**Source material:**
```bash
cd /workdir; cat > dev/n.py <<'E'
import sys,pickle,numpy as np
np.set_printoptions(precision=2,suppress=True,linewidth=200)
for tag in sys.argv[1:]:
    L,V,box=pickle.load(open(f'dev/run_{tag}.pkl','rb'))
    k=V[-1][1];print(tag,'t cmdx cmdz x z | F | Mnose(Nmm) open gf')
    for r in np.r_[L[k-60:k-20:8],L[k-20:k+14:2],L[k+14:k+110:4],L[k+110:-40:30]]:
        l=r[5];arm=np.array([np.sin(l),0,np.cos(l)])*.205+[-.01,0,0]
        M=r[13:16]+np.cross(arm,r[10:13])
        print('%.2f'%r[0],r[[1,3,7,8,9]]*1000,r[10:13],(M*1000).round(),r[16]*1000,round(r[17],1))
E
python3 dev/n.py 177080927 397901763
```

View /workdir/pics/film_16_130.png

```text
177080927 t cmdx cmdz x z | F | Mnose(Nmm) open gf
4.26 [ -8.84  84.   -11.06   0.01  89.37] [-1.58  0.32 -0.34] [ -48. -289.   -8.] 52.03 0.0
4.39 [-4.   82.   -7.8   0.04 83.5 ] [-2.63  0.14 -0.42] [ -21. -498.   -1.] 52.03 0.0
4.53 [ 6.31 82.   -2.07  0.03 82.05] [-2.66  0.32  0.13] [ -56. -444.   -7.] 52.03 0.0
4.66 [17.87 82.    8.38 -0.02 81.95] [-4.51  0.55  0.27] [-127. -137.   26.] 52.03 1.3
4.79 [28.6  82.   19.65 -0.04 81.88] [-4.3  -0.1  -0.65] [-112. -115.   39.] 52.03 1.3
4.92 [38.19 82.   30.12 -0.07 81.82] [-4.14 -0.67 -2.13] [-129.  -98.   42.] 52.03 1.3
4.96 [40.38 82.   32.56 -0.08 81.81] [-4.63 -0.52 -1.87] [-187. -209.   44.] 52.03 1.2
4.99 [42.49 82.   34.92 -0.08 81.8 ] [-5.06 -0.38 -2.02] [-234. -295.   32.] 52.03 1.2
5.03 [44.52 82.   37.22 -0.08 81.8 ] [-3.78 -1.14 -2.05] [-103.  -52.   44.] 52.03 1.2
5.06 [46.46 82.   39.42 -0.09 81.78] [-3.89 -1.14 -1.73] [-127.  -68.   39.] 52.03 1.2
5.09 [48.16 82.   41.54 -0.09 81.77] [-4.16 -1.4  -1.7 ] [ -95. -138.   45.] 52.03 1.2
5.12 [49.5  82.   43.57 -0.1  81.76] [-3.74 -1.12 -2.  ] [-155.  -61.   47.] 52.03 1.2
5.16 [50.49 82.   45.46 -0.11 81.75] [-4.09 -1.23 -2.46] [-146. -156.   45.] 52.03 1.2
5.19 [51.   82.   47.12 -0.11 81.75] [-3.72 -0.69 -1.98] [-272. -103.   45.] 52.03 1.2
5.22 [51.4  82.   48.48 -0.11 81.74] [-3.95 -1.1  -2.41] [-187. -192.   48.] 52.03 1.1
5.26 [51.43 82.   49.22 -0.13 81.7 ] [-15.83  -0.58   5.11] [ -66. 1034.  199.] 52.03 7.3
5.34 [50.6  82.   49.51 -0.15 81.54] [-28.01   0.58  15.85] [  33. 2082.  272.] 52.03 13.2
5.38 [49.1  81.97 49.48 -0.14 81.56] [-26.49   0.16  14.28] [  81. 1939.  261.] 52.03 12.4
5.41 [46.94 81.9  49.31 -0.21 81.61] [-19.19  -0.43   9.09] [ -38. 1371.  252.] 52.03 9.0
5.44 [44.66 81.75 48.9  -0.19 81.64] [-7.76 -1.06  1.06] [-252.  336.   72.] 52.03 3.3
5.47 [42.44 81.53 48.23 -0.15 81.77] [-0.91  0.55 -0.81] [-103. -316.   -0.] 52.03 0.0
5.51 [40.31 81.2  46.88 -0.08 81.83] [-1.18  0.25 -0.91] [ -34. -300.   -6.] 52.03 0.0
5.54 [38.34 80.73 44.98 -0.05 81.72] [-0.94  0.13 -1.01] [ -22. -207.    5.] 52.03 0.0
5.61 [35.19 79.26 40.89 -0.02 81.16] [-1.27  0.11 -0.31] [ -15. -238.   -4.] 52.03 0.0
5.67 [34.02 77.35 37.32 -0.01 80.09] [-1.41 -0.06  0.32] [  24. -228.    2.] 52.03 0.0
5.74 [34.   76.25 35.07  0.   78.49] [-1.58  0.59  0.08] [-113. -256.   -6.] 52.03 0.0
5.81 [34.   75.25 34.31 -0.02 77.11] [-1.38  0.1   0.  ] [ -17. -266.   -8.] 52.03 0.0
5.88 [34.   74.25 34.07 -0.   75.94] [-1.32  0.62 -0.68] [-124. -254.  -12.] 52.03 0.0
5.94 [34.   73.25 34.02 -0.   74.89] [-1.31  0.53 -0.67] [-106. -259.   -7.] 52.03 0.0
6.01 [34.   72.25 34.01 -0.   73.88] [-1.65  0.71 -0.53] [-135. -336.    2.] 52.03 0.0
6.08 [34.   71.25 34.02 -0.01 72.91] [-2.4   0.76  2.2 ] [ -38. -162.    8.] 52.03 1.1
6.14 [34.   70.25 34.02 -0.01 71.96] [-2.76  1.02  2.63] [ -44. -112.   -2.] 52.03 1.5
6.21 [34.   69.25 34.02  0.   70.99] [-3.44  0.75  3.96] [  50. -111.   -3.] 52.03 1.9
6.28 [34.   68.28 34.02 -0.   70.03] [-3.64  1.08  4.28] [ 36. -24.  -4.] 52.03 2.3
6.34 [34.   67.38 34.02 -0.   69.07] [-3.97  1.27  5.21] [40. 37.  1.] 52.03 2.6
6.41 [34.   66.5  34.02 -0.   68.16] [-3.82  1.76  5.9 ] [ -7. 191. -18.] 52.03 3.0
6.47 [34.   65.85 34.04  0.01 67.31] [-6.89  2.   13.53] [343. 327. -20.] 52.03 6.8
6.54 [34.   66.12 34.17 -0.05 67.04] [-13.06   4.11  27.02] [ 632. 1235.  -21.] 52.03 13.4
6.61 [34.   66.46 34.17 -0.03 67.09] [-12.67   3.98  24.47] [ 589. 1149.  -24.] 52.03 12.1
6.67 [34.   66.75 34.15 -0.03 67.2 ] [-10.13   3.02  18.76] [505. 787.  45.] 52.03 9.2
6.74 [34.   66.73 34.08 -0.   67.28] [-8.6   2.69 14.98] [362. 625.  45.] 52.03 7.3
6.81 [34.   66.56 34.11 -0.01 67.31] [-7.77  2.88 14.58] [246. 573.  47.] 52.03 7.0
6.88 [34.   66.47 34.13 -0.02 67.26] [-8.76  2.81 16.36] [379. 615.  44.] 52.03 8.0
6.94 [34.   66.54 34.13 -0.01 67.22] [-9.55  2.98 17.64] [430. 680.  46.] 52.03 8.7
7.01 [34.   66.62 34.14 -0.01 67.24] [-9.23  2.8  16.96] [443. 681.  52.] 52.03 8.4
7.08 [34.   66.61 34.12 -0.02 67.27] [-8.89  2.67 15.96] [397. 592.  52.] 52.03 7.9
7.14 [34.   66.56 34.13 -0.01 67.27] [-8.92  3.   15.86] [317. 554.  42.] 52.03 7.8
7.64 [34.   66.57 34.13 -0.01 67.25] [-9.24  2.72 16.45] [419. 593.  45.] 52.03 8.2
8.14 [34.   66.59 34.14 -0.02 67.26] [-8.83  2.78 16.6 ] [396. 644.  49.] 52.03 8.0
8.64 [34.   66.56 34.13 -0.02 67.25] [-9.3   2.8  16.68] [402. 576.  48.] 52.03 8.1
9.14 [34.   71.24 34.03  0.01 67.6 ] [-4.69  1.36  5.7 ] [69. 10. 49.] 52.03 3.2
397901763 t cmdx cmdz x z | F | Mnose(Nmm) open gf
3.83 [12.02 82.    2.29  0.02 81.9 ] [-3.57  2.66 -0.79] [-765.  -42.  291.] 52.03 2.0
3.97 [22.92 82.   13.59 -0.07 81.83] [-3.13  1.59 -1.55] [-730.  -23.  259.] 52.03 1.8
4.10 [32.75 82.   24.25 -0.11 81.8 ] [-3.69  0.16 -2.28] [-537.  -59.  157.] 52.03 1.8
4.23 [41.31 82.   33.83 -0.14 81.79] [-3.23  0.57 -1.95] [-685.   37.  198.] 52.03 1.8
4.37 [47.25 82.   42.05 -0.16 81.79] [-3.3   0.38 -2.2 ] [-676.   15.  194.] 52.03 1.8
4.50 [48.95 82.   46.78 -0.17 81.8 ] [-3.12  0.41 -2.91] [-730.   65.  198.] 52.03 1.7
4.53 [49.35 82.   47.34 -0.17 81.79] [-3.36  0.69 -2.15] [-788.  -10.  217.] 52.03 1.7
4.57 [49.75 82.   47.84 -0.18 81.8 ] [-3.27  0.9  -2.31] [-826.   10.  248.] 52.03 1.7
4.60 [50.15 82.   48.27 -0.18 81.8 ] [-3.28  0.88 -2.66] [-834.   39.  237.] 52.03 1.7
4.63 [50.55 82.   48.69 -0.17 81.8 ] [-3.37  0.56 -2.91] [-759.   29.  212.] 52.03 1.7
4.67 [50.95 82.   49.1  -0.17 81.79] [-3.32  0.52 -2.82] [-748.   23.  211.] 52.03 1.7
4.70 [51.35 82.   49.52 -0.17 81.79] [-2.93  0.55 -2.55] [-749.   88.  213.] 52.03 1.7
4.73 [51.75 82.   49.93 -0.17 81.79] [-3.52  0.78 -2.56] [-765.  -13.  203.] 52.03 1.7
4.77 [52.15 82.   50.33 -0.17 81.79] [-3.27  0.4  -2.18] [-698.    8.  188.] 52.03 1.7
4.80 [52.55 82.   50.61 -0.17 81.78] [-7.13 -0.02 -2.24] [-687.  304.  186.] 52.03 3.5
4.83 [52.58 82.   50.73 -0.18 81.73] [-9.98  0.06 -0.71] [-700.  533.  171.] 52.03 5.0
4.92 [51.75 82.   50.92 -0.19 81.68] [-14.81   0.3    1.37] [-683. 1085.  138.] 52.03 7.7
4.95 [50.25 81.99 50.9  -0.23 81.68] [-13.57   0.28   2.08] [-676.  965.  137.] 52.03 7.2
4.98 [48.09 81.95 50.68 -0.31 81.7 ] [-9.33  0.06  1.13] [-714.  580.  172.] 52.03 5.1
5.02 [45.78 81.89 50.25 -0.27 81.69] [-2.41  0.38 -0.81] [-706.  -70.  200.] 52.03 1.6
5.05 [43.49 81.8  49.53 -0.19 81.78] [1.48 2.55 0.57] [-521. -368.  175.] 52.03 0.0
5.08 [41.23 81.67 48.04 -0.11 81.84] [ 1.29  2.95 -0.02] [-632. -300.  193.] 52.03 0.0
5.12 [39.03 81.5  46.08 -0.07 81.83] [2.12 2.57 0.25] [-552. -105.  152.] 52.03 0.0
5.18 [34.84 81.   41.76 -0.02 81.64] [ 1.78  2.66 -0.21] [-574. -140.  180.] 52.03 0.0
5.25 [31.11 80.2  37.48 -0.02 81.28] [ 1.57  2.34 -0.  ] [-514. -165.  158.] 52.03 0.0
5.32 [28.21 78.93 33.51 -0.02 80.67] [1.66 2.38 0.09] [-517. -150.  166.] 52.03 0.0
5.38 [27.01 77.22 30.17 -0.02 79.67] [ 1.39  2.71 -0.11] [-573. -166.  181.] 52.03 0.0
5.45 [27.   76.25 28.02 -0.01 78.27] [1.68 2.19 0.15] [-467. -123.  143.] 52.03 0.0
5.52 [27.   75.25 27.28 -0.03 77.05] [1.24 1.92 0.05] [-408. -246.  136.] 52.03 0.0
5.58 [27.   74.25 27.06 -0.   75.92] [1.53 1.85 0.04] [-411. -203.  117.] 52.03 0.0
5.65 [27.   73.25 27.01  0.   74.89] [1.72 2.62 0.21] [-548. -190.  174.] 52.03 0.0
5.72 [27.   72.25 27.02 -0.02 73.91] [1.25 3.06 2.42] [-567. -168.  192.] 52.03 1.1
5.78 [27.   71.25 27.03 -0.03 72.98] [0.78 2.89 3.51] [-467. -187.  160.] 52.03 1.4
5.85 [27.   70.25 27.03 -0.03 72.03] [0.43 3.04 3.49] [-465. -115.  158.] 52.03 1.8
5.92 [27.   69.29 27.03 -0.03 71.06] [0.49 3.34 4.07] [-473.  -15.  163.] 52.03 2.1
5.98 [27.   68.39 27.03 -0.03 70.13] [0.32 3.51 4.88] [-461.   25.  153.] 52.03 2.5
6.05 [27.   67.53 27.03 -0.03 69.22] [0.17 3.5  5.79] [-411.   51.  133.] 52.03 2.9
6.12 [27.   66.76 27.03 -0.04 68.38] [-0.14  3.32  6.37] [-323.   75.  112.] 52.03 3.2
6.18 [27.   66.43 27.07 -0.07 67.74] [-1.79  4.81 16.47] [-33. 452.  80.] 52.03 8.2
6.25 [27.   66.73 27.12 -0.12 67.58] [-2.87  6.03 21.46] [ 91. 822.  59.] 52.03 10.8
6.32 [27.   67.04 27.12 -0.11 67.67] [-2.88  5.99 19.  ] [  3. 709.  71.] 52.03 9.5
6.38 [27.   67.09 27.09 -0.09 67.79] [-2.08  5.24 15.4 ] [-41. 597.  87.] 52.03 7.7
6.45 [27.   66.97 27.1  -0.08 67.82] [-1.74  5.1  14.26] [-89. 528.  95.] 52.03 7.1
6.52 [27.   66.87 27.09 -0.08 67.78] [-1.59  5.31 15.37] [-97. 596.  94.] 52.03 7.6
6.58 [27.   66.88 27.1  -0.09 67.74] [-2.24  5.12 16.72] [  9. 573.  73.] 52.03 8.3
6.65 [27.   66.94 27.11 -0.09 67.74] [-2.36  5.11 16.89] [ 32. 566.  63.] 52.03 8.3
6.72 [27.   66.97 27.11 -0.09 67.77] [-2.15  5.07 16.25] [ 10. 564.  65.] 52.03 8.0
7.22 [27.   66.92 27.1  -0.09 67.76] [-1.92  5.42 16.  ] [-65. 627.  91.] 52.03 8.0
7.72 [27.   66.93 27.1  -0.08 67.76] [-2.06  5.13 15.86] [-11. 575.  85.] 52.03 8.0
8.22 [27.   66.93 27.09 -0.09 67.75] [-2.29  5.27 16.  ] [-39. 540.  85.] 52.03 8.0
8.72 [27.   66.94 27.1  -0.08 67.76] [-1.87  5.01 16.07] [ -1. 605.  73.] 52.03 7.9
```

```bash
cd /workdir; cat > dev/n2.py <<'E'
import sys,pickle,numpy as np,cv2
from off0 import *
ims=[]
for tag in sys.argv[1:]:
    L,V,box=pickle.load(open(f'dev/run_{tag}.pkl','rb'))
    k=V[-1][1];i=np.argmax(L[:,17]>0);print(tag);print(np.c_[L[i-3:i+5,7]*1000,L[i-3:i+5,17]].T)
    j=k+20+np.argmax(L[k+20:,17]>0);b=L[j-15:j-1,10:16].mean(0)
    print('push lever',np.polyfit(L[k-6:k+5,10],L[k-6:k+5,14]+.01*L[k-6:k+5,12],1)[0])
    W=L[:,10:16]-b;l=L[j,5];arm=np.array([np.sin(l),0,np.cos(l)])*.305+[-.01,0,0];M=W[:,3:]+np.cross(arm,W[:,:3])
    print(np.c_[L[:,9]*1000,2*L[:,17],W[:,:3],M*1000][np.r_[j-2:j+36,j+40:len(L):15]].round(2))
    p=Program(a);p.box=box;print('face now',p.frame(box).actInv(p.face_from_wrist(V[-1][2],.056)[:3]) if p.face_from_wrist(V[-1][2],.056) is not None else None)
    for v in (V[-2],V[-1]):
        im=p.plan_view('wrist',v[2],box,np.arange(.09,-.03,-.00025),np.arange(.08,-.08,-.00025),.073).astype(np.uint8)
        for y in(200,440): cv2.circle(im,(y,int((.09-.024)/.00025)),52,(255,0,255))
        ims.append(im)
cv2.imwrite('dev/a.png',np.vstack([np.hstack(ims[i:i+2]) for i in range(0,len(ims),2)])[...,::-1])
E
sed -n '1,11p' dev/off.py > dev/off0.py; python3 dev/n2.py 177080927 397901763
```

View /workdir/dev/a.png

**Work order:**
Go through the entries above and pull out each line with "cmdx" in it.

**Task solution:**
    k=V[-1][1];print(tag,'t cmdx cmdz x z | F | Mnose(Nmm) open gf')
177080927 t cmdx cmdz x z | F | Mnose(Nmm) open gf
397901763 t cmdx cmdz x z | F | Mnose(Nmm) open gf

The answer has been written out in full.